Design, modelling and testing of magnetorheological (MR) dampers using analytical flow solutions

The most widely used configuration of MR dampers incorporates an annular gap through which the magnetically active MR fluid is forced to flow. The damping force, which is also known as the restoring force and opposes the applied external force, is produced by the movement of the MR fluid through this annular gap. The design of this annular gap usually utilises an approximation that represents this assembly as a flow of fluids between two infinitely wide parallel plates. This assumption has been found to be fairly accurate and sufficient for engineering design purposes, especially when the size of the annular gap is small relative to the mean radius of the annulus, which is usually the case for MR dampers. However, it is still important to have expressions that represent the physical processes exactly. In this paper, the general solutions are derived and the corresponding methodology for representing exactly the flow of fluids with a yield stress through annuli is given. Computational fluid dynamics simulations were also carried out to validate the general expressions presented. The general expression is applicable to any models of fluids with a yield stress.

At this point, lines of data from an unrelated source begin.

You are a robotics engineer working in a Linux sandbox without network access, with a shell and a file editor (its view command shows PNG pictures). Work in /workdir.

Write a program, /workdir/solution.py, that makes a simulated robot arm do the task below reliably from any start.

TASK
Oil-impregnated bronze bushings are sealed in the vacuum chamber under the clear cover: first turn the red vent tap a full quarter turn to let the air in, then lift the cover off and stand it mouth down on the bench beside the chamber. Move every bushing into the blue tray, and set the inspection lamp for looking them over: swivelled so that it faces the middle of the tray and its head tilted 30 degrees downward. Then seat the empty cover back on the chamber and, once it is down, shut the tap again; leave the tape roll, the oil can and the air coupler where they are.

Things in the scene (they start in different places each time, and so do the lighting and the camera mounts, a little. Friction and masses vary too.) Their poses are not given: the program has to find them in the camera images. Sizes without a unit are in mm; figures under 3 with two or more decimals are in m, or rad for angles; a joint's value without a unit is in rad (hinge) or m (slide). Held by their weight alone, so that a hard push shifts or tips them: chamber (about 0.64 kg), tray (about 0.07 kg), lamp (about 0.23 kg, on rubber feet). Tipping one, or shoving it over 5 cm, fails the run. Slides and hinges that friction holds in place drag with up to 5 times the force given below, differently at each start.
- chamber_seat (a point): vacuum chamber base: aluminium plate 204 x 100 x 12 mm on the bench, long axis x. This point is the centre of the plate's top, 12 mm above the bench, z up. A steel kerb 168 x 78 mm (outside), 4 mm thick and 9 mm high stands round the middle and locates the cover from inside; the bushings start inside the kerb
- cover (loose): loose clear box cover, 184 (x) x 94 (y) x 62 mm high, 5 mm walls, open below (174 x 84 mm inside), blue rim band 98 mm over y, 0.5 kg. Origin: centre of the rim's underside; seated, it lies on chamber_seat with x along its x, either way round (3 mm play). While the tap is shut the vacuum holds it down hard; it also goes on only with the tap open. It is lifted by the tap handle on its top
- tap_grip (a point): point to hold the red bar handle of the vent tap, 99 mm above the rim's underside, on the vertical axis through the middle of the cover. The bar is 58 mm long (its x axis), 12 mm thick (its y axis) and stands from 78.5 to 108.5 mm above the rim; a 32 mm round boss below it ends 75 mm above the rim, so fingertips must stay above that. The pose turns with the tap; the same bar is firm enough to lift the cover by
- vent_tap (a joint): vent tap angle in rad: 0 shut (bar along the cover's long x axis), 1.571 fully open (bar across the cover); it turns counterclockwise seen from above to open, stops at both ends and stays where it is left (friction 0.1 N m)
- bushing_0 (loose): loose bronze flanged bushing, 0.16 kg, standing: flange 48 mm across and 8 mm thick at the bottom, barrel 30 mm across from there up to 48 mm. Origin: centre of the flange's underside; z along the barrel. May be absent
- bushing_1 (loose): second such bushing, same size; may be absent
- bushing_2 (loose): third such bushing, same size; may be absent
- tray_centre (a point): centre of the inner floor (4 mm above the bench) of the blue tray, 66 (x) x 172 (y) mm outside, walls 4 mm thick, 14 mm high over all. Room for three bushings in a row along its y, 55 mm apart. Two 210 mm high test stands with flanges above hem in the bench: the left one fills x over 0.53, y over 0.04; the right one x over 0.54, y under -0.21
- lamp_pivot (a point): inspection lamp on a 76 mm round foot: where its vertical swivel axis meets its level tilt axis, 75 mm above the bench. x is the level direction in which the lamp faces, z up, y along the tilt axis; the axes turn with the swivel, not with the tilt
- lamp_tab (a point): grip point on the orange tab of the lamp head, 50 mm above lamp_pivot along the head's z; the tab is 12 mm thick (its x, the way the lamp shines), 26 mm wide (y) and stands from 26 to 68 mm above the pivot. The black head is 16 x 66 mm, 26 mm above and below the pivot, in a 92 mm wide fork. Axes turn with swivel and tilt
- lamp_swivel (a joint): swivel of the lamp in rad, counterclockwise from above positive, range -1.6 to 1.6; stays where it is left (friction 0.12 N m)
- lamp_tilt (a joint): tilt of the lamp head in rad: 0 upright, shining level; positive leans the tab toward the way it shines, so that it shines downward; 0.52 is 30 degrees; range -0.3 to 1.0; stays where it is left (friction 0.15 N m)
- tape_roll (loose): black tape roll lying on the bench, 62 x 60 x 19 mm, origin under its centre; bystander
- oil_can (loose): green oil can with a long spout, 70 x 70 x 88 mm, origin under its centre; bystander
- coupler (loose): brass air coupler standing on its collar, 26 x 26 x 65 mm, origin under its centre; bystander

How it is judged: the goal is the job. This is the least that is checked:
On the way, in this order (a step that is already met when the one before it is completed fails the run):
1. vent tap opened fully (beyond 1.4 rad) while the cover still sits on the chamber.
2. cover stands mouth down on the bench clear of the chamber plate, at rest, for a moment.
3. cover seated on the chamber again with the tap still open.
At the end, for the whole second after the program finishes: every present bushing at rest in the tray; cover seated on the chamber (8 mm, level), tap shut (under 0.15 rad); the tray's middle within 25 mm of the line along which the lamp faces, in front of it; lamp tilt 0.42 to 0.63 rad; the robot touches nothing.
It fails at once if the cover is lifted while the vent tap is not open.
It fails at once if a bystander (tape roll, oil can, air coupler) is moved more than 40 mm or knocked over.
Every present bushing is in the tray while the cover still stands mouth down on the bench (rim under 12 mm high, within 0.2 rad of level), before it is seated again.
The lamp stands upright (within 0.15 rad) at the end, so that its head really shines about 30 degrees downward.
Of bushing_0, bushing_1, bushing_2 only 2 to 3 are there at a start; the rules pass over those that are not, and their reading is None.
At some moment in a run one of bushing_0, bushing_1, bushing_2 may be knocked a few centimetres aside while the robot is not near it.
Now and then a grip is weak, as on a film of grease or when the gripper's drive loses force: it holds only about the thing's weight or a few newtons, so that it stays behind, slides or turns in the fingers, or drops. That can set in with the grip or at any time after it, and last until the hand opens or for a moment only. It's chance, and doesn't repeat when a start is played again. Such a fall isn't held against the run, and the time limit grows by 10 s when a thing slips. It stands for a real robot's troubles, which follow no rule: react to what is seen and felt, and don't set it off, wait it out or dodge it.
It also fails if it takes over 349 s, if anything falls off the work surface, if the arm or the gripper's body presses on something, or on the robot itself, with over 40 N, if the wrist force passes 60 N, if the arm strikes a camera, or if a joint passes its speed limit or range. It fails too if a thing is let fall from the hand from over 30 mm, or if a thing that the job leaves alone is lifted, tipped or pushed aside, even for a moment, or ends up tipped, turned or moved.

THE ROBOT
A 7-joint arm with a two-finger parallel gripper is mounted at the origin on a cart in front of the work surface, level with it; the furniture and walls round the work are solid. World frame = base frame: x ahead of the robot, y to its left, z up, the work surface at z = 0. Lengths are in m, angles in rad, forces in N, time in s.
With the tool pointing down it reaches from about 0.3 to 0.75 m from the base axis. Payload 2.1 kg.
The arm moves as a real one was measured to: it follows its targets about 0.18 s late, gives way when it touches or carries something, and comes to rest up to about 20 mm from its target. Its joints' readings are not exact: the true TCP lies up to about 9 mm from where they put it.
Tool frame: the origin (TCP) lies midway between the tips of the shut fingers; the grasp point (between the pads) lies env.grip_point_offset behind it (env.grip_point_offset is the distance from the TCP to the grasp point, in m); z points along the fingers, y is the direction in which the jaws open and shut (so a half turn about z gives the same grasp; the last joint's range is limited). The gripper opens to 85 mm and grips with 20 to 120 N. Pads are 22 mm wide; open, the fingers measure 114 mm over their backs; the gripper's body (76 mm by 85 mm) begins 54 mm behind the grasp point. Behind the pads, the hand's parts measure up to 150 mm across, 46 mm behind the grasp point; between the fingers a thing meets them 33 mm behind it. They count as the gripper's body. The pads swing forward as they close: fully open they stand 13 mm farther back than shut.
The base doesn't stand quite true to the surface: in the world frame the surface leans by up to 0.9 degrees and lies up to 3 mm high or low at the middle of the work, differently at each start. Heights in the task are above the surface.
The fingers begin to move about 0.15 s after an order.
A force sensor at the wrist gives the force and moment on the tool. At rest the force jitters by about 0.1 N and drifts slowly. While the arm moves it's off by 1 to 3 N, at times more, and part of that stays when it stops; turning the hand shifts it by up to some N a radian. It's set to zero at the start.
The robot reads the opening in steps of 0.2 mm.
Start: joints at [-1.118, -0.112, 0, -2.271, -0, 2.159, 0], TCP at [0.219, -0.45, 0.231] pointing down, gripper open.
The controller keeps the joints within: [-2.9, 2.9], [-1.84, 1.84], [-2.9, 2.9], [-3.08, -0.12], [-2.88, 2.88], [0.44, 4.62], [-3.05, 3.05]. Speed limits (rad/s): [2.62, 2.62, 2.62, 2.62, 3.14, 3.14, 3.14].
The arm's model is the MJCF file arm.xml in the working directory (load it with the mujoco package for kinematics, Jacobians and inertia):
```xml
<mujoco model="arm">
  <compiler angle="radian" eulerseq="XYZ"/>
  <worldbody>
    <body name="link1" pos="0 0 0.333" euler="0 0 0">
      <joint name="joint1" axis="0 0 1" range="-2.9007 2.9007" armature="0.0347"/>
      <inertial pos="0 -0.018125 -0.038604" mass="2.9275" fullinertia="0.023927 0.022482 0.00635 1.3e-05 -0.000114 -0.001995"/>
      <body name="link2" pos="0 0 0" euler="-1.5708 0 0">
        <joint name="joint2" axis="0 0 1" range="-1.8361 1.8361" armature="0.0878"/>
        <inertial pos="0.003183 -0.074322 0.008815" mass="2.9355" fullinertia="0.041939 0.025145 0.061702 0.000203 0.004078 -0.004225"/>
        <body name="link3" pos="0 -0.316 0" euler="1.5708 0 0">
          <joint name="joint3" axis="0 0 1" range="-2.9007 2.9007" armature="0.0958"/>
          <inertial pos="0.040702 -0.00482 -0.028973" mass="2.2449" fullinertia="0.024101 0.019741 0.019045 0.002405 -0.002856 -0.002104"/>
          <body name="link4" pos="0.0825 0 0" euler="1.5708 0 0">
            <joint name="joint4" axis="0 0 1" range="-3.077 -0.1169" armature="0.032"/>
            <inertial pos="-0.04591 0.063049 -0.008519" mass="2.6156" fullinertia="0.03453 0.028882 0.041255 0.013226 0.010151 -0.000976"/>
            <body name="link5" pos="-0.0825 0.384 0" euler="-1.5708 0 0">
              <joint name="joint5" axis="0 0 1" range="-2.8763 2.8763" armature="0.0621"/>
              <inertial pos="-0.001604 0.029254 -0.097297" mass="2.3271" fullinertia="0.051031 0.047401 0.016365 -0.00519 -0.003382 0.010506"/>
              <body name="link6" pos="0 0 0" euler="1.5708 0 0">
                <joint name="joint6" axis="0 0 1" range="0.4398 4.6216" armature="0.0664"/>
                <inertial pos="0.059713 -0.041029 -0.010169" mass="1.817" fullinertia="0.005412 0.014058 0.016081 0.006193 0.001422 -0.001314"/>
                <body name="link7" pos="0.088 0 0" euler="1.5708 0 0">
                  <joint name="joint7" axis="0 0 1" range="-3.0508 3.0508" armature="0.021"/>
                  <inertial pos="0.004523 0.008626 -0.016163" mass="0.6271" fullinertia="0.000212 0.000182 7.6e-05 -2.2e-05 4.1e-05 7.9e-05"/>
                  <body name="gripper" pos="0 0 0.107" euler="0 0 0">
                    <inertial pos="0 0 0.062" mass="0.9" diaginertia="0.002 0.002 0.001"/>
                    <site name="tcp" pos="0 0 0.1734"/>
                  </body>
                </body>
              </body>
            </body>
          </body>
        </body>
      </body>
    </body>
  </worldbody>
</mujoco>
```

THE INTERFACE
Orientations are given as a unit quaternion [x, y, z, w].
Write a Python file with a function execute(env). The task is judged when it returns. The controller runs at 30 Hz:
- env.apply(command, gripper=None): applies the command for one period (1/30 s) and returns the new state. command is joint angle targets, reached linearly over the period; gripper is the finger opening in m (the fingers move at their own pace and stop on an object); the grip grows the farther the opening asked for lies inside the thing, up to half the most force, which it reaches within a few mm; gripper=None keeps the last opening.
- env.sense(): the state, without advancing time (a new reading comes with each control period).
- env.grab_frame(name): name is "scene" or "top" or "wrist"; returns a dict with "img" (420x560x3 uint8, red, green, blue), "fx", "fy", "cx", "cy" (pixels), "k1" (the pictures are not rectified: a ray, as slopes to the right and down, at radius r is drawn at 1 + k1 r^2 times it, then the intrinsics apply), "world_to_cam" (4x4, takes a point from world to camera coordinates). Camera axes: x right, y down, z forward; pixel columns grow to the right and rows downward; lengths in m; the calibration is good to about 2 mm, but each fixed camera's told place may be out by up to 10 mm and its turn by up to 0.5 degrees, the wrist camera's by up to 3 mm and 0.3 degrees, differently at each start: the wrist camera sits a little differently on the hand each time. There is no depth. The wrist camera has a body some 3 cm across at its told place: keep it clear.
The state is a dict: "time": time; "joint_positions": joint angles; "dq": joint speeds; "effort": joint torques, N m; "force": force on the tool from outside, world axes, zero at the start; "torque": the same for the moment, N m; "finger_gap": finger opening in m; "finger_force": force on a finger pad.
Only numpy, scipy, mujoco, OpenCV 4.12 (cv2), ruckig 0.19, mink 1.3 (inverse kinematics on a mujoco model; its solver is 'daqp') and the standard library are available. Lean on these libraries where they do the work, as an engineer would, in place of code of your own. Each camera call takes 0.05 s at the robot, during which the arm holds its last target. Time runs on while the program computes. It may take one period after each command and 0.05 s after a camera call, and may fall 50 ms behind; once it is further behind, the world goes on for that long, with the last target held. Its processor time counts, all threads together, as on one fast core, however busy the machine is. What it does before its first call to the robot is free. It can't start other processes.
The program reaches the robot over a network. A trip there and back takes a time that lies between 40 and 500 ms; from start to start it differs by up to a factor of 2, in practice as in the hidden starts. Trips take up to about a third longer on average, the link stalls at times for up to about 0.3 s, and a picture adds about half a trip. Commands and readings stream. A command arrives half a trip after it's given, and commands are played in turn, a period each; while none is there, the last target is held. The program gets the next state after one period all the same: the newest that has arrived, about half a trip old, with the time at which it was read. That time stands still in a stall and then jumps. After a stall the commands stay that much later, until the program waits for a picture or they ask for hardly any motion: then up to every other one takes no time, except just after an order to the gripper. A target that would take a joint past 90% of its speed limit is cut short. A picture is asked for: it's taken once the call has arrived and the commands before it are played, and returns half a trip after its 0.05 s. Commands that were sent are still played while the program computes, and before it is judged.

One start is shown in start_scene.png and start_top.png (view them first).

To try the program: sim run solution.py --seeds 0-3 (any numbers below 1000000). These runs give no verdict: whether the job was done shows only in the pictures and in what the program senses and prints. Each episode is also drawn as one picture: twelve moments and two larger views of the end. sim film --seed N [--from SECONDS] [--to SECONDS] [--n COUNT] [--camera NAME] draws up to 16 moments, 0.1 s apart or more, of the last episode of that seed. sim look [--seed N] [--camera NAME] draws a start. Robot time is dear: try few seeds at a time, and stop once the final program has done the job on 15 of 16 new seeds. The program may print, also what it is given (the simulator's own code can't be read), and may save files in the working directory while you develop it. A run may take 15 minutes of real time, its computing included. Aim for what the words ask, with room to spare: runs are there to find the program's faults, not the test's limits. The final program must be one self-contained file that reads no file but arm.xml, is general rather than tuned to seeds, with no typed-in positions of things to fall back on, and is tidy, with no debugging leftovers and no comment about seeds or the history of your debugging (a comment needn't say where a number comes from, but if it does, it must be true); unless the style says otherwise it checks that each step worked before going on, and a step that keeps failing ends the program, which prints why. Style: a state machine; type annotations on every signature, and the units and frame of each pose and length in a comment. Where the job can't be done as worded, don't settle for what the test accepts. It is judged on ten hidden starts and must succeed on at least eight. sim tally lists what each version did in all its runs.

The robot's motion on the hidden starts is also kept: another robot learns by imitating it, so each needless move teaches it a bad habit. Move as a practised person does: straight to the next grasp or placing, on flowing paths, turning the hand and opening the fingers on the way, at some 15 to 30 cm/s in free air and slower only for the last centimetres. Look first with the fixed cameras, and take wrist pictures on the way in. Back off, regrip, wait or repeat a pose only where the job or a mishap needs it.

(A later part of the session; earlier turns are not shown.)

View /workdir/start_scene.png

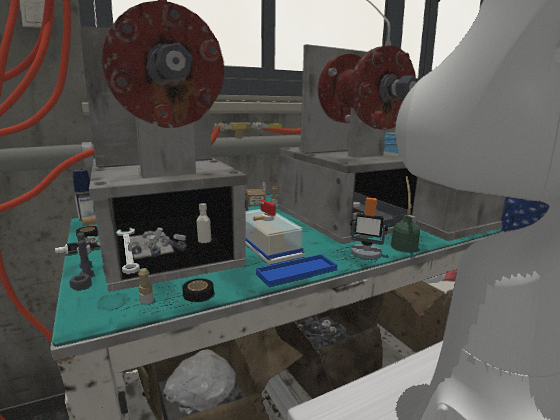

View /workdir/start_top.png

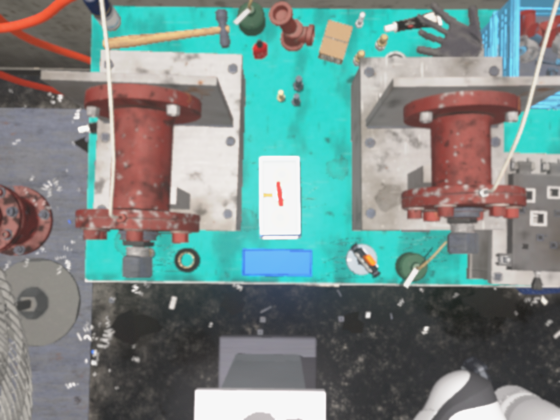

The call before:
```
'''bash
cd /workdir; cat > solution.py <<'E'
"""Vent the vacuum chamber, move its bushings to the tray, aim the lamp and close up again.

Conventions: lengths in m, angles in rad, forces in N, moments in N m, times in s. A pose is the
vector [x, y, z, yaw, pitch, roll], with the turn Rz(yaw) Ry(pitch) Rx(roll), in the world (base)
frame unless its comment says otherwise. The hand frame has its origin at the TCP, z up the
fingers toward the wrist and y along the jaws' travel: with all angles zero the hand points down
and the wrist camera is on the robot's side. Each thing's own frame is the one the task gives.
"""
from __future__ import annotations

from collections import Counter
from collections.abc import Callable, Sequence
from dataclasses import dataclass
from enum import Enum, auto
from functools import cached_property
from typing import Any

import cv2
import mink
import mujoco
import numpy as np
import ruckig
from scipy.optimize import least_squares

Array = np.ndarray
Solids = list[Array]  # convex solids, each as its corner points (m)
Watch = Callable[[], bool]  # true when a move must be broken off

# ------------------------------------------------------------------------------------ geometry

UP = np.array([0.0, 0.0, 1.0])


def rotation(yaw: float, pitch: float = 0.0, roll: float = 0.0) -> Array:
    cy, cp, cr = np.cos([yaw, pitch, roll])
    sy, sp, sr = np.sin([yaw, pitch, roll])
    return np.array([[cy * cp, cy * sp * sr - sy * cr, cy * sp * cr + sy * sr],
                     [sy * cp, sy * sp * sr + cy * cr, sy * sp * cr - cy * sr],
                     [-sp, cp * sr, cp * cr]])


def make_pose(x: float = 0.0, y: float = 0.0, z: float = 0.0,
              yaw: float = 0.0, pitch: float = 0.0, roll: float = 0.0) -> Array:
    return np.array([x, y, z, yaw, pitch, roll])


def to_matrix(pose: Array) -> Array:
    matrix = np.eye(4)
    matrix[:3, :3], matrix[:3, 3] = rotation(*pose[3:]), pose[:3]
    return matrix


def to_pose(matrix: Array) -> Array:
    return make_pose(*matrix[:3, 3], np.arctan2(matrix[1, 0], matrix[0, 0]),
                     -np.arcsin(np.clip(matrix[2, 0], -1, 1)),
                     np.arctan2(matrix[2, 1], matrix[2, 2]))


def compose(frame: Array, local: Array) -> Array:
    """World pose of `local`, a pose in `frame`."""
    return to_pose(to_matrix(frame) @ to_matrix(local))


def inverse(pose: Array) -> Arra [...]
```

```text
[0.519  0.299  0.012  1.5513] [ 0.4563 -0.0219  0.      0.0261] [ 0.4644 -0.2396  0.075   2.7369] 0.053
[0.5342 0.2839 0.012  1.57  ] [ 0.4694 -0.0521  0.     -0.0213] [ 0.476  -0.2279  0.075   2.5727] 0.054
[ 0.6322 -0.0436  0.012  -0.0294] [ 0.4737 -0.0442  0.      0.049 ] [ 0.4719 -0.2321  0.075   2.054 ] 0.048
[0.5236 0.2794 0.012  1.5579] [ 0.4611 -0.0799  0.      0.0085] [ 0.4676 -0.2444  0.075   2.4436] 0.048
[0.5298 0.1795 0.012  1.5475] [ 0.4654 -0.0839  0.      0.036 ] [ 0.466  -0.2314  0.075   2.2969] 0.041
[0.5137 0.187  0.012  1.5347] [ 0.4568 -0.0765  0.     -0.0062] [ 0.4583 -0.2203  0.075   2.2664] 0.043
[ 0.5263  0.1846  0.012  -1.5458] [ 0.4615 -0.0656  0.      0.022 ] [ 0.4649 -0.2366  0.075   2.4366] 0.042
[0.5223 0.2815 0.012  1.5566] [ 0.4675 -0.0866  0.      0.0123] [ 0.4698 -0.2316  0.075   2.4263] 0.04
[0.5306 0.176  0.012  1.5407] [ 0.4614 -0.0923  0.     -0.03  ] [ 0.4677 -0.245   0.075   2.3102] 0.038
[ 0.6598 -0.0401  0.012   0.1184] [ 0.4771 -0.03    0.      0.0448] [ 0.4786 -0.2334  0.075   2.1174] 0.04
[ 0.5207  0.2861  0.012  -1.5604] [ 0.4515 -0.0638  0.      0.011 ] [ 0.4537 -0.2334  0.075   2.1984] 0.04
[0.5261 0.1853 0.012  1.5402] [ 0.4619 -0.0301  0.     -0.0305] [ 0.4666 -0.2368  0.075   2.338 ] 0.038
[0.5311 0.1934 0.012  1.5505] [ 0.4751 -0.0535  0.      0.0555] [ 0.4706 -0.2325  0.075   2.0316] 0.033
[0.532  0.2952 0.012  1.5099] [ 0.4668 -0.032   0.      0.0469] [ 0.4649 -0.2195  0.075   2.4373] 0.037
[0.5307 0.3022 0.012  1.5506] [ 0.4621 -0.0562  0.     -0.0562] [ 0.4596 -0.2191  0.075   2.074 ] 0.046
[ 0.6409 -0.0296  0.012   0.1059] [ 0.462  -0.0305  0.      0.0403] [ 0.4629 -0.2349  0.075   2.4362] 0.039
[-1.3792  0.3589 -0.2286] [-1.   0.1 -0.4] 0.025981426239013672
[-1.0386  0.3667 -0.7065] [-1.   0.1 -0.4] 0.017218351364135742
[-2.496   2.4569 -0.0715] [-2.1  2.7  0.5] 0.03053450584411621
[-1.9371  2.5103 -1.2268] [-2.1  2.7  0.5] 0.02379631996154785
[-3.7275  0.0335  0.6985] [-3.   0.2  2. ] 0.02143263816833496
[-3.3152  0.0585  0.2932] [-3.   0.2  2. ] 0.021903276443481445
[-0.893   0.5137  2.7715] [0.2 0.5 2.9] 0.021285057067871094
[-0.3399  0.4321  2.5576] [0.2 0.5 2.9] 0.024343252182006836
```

An example of the application of the general analytical expressions using the Herschel–Buckley model is given, and the limitations of the parallel-plate approximation is illustrated for configurations whereby the size of the annular gap relative to the mean radius is large. A mathematical model for a double-tube MR damper fabricated at the University of Manchester, UK is developed based on the annular solution and on the compressibility of MR fluid inside the chambers. It is shown that the modelling procedure represents the MR damper satisfactorily.